The organization strived to project an image of a “culturally enlightening group” tasked with “educating and indoctrinating women on Communist ideology” (Park 1992-1993, p. 539). Kim Il-sung saw compulsory social training as important for not just the regime but ostensibly for the sake of gender equality.  As he claimed in a September 1946 speech on the founding of the Korean Woman (Chosōn Yeosōng),”the women…can achieve emancipation only if they strive with no less devotion and awareness than men to solve the problems arising on the productive fronts of the factories and countryside” (Kim Il Sung Works, vol. 2, 1979).

Lines running to Jang Song Taek; female laborers on the margins | Rodong Sinmun, July 3, 2012

After the establishment of public child care centers and “take out” food distribution centers in the early part of the 1960s, the supposed household duties tasked to women was to be realized through a greater project for three revolutions: ideological, technological, cultural.
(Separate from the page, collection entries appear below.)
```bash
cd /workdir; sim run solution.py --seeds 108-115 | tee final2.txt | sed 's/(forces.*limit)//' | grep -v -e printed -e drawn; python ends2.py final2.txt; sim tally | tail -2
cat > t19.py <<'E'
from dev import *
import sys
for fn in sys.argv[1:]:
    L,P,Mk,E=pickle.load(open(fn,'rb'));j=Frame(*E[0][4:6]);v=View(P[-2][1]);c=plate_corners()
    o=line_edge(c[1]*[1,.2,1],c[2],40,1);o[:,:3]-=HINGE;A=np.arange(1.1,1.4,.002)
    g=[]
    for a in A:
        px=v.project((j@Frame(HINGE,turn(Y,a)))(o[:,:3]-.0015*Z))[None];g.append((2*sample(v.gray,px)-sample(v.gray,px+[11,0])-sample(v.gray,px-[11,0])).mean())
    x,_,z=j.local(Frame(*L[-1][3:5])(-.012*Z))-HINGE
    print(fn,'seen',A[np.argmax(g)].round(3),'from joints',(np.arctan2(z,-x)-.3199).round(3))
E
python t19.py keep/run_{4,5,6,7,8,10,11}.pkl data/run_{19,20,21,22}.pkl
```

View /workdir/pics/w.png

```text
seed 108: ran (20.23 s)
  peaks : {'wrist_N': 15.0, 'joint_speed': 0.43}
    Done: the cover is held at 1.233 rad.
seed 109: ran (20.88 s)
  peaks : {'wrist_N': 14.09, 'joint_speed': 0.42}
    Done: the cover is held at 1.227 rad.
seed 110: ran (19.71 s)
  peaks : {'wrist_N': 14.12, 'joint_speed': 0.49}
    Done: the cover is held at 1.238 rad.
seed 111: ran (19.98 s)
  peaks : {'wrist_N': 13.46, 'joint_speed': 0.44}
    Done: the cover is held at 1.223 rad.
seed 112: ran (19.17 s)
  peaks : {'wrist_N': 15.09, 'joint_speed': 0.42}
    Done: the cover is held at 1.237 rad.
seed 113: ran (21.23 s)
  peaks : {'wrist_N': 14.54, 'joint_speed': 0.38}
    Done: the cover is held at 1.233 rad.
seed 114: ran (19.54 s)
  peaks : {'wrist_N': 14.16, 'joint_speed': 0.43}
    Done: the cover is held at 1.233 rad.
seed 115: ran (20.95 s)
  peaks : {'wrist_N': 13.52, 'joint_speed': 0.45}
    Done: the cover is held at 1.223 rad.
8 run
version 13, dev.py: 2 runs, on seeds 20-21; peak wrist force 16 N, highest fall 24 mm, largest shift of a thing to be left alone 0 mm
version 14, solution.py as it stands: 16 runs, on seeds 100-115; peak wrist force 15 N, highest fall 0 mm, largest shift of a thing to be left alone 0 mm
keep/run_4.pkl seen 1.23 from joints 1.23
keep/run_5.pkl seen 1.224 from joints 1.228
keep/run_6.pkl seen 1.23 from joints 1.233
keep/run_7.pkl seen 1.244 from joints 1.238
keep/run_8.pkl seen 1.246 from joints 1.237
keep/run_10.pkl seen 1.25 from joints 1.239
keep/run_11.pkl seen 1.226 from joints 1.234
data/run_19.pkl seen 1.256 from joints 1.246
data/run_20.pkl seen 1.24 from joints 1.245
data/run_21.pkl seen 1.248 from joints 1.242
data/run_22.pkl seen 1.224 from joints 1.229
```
In speech to Fifth Congress of the Korean Workers’ Party in 1972, Kim claimed that women would be “liberated” from heavy household chores, not through cultural or social norms but through technological revolution (Jung and Dalton 2006). Thus, the cultural acceptance of woman in the home was not threatened to because of any ideological change, but rather structurally lessened due to technological advancement.
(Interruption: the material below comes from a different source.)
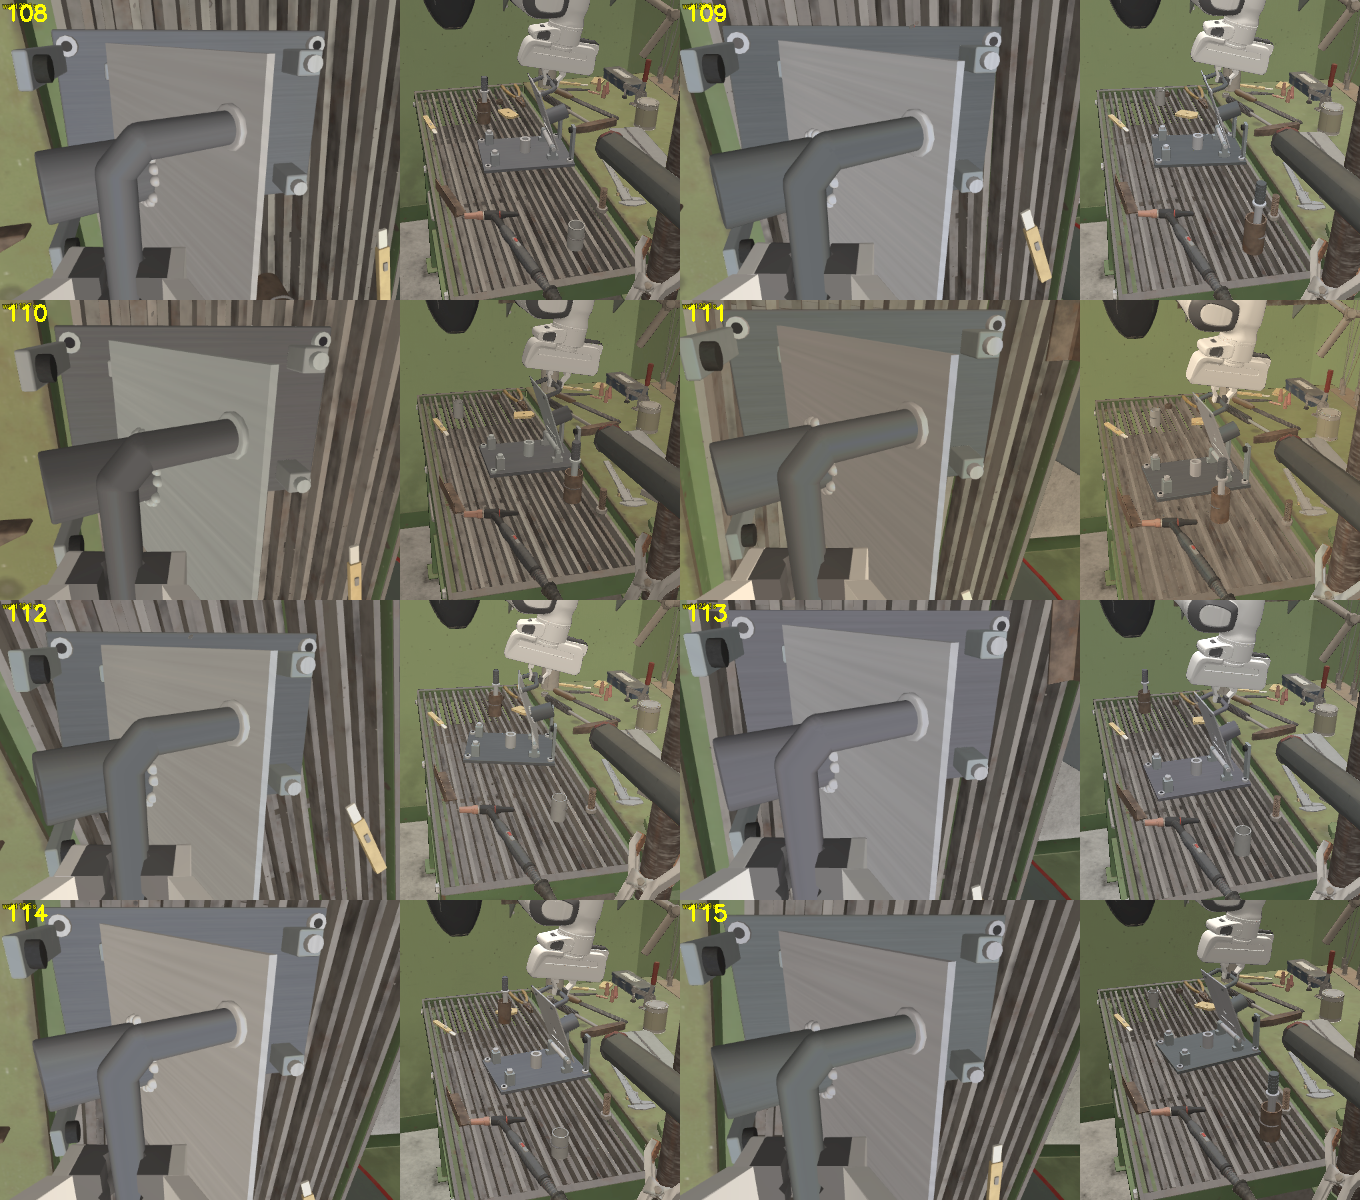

The rhetoric and reality of Kim’s intention may not have been the same. Jung and Dalton (2006) cite inconsistency between his supposedly progressive interpretations of gender equality with his view of women’s primary role as mothers to instruct their children. Currents of gender segregation remain, as Haggard and Noland’s findings show; indeed, it’s curious to posit to what extent today are Kim Jong-un’s promises today regarding superficial living standards target women in a way analogous to the gender-segregating promises of his grandfather in the 1970s.

Revising Women’s Roles Today |As Ewha Women’s University Professor Hyun In-ae, a defector and leader of the North Korean Intellectuals’ Society in Seoul, notes in a March 2011 interview, women in North Korea’s marginalization with respect to the economy stifles their empowerment with the implication that assumed socialist goals of gender equality are undermined.

Tasked with the new burden of working in these murky illegal enterprises, what exactly will this mean for the status of women in North Korea in the coming years of mixed economic activity? The statistics in Haggard and Noland’s piece certainly corroborate that women statistically have been pushed into the market economy and that this criminalizes women systematically, but looking at this snapshot belies the extant patriarchy that pulses throughout Korean society. With this new reality being driven by women, women gain certain powers the men do not have. Whether that means a “revolutionizing” of their economic roles is yet to be seen.

References 

Jung, Kyungja and Bronwen Dalton. “Rhetoric versus Reality for the Women of North Korea.” In Asian Survey. 46, no. 5 (2006): 741-760.

Kang, Jin Woong. “The Patriarchal State and Women’s Status in Socialist North Korea.” In Graduate Journal of Asia-Pacific Studies. 6, no. 2 (2008): 55-70.

Kim Il-sung. “On the Future Tasks of the Women’s Union, Speech Addressed to the Communist Workers of the Women’s Union Scheduled to Attend the First Conference of the Democratic Women’s Union of North Korea, May 9, 1946,” in Kim Il Sung Works vol. 2 (Pyongyang: Korean Workers’ Party Press, 1979), p. 218.

Park, Kyung Ae. “Women and Revolution in North Korea.” In Pacific Affairs. 65, no. 4 (1992-1993): 527-545.

–. “Economic crisis, women’s changing economic roles, and their implications for women’s status in North Korea.” In The Pacific Review. 24, no. 2 (2011): 159-177.

Ryang, Sonia. “Gender in Oblivion: Women in the Democratic People’s Republic of Korea (North Korea).” In Journal of Asian and African Studies. 35 (July 2000): 323-349.

Schmid, Andre. Korean Between Empires, 1895-1919. New York: Columbia University Press, 2002.


[1] The North Koreans were so impressed with Strong’s reporting from the new DPRK that exactly sixty years after her sojourn to Pyongyang and environs, North Korean judges actually berated Laura Ling at her trial to be more like Anna Louise Strong.